Who is Arsh Dalla? Canada's Perp, India's Most Wanted
How Dalla, who now heads the Khalistan Tiger Force, uses sacrilege to kickstart an insurgency in Punjab
Last October, two men visited a hospital in the town of Guelph outside Toronto. One of them had suffered a gunshot wound. The hospital treated him, but saw enough to alarm them that they called the police. The Halton Regional Police booked both for “Discharging Firearm with Intent.”
Two weeks later, the news of this relatively minor arrest made headlines halfway around the world in India. One of them was on India’s Most Wanted list. His name was Arshdeep Singh Gill, also known as Arsh Dalla.

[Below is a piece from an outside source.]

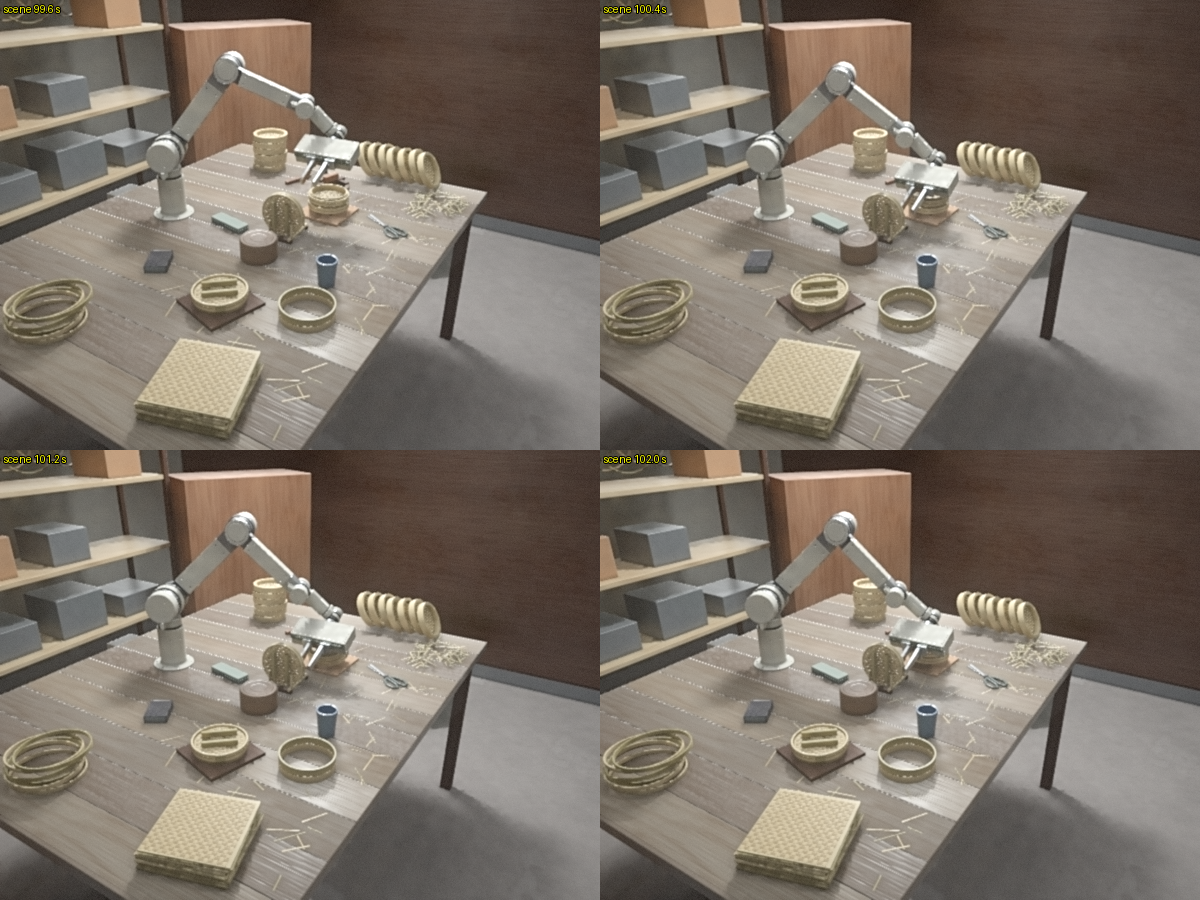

Most Canadians were unaware that regional police had landed a high-value fugitive. But Indian media was abuzz, alerted to his identity through a leaked file.
Dalla has been on Indian front pages for years as the shadowy planner of murders across the border state of Punjab. Just ten days prior to his arrest in Canada, Punjab police announced they had uncovered Dalla’s role in the recent murder of a Sikh radical.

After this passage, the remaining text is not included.